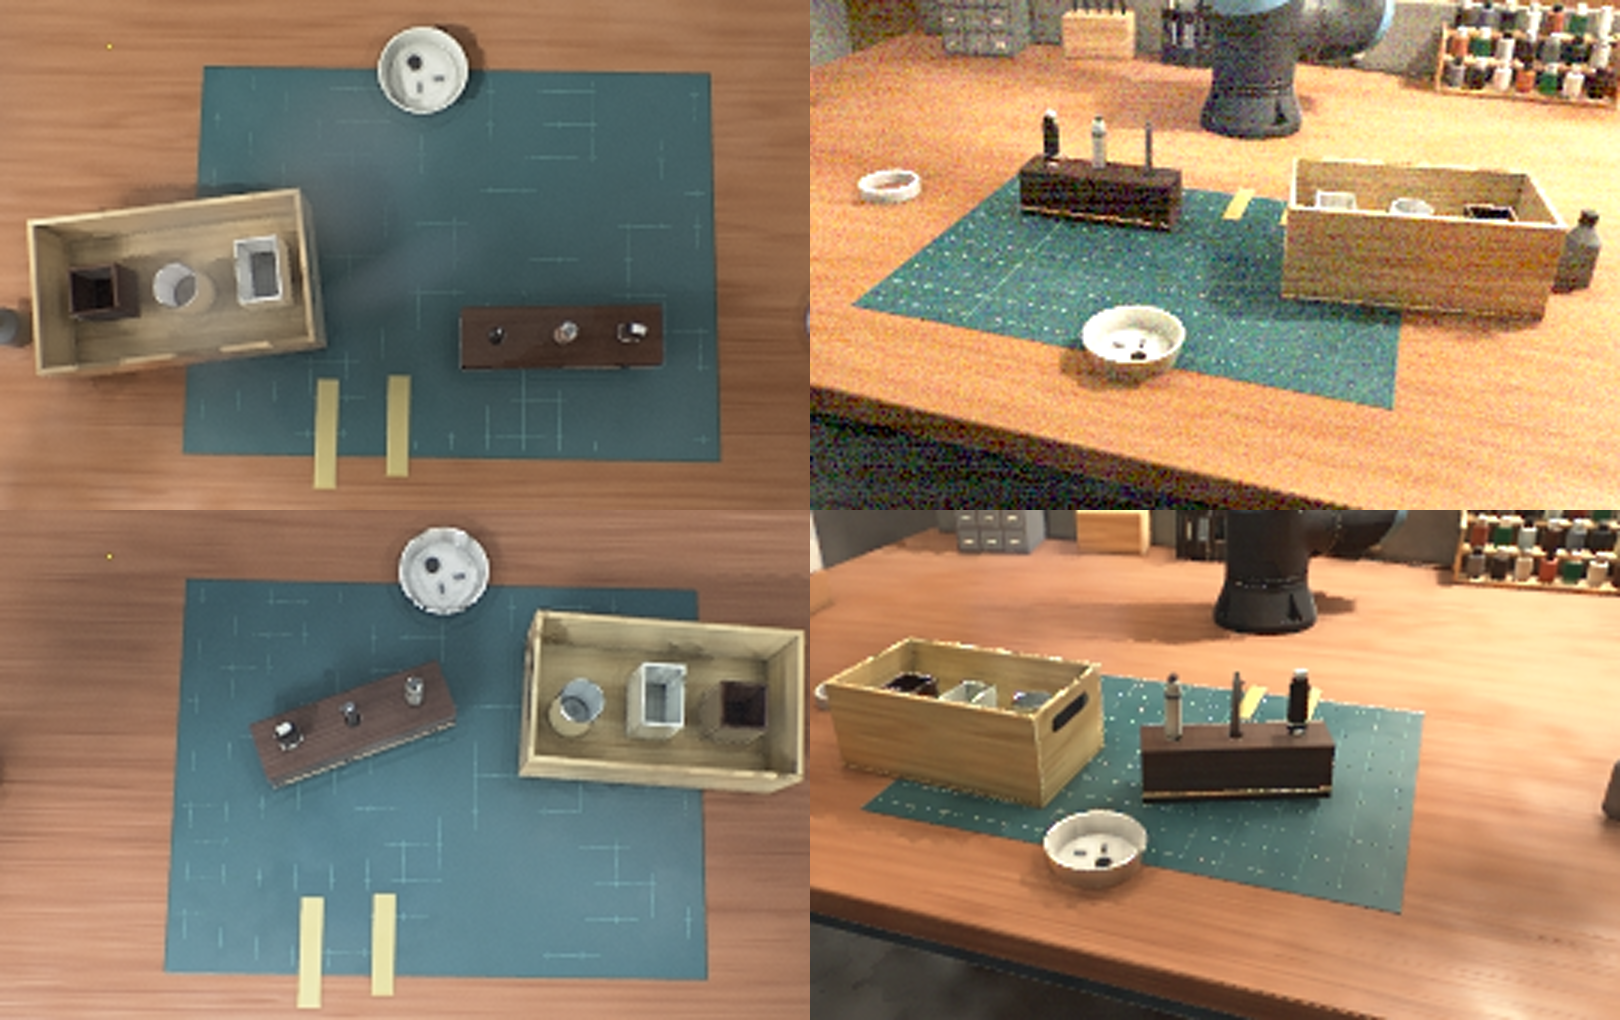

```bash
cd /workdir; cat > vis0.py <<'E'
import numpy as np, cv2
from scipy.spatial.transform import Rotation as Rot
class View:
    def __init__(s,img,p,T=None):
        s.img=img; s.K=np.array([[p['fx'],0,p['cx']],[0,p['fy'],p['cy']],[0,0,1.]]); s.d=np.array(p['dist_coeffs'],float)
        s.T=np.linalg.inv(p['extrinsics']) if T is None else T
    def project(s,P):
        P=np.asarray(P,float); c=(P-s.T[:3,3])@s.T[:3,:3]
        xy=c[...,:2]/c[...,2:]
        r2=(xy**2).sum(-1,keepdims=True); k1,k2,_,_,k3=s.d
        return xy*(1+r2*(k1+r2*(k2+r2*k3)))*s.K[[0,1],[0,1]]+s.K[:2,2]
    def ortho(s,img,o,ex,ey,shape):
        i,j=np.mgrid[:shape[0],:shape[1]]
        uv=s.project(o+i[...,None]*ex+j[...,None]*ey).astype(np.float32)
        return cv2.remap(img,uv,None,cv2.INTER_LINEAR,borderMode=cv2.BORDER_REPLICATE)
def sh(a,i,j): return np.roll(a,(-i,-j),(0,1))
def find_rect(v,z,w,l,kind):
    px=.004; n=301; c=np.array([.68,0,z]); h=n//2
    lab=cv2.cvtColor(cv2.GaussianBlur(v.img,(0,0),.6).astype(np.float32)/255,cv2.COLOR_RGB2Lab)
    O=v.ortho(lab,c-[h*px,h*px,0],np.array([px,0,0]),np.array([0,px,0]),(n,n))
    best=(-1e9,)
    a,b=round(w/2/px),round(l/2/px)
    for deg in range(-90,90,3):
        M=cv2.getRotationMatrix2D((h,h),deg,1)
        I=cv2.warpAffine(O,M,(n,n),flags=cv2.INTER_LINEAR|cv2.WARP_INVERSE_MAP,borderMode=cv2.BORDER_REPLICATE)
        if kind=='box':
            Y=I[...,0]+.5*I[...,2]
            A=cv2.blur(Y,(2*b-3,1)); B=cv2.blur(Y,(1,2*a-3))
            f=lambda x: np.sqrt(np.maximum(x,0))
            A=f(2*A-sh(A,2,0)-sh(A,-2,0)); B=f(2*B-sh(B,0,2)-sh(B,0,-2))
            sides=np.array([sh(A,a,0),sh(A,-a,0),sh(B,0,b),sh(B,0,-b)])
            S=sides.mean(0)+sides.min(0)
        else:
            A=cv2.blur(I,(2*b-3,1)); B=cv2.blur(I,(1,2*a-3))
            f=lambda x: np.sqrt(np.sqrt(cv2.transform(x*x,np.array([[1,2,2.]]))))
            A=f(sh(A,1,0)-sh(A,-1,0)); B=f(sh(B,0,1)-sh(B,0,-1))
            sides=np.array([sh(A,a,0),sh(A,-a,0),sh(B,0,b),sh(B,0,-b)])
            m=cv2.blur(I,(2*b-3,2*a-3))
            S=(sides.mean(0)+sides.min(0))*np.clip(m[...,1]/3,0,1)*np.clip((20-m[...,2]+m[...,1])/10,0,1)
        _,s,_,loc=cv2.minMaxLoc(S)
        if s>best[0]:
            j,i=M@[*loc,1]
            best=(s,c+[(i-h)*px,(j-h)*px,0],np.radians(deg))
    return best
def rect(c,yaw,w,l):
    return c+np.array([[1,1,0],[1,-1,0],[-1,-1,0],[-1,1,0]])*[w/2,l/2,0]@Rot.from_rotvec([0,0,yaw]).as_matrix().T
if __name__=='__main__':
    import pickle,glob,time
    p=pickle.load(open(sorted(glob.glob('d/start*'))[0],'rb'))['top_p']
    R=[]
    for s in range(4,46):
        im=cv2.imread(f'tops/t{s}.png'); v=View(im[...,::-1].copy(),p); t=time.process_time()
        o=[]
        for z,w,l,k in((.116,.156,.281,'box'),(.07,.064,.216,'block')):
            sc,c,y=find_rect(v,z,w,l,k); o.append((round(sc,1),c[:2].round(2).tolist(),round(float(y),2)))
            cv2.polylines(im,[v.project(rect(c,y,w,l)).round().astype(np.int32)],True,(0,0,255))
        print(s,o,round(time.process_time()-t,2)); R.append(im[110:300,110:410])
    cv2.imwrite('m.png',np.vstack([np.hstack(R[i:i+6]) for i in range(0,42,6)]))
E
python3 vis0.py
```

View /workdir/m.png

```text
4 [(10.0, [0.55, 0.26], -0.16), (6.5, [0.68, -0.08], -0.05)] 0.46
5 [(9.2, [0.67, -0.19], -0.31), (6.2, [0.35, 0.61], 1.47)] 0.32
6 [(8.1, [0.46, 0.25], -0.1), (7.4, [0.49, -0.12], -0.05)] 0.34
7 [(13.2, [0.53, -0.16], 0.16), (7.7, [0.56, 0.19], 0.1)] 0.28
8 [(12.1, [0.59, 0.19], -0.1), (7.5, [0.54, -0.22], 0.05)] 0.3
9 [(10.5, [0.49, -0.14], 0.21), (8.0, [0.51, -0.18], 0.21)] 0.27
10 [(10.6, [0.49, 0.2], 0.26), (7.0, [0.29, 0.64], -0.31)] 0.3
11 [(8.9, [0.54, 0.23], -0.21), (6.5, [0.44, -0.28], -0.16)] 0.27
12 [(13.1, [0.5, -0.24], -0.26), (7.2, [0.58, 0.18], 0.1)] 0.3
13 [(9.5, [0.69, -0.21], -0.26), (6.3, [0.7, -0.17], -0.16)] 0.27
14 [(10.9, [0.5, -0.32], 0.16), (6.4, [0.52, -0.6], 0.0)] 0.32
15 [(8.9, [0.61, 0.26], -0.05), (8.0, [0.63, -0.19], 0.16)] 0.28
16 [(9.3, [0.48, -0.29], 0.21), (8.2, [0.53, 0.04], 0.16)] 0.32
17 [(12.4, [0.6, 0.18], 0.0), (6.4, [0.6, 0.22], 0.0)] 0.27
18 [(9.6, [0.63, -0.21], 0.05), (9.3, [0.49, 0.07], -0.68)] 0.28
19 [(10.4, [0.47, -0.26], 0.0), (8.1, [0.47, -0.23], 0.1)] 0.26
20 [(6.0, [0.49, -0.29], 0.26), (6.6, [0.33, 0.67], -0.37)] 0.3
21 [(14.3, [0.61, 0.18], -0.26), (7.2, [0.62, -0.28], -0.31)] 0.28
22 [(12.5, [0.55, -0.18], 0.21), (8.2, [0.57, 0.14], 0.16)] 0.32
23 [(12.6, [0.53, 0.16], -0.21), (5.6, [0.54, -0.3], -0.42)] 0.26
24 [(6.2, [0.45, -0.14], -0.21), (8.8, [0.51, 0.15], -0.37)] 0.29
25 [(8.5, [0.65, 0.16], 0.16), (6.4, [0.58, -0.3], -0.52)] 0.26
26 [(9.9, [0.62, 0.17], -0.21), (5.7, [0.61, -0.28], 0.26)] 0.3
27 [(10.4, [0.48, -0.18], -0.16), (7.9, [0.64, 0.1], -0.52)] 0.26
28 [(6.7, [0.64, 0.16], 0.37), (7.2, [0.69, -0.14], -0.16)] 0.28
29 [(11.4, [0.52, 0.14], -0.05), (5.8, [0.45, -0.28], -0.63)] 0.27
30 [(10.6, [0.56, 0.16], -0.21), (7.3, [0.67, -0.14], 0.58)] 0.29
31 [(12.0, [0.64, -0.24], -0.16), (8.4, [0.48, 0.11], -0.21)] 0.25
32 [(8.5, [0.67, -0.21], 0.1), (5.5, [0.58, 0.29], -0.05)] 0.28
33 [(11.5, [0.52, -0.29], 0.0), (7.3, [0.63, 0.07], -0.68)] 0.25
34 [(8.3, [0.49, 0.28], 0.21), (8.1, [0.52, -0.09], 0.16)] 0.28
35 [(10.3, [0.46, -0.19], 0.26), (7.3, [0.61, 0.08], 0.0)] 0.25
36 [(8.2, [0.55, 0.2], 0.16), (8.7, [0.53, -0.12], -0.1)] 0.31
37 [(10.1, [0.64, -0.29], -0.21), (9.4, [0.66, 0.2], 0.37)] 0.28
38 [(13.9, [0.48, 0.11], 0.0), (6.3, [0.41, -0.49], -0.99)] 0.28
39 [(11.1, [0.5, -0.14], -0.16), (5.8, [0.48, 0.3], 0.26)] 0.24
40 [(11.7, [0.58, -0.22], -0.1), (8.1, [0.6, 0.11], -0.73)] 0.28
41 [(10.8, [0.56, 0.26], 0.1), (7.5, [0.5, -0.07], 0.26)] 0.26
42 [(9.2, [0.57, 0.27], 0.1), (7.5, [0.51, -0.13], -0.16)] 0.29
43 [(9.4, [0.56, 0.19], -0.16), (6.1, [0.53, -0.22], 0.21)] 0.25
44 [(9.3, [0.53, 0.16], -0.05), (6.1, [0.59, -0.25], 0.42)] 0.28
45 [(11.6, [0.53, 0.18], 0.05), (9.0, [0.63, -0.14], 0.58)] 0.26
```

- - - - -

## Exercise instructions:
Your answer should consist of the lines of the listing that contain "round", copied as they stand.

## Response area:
    a,b=round(w/2/px),round(l/2/px)
            sc,c,y=find_rect(v,z,w,l,k); o.append((round(sc,1),c[:2].round(2).tolist(),round(float(y),2)))
            cv2.polylines(im,[v.project(rect(c,y,w,l)).round().astype(np.int32)],True,(0,0,255))
        print(s,o,round(time.process_time()-t,2)); R.append(im[110:300,110:410])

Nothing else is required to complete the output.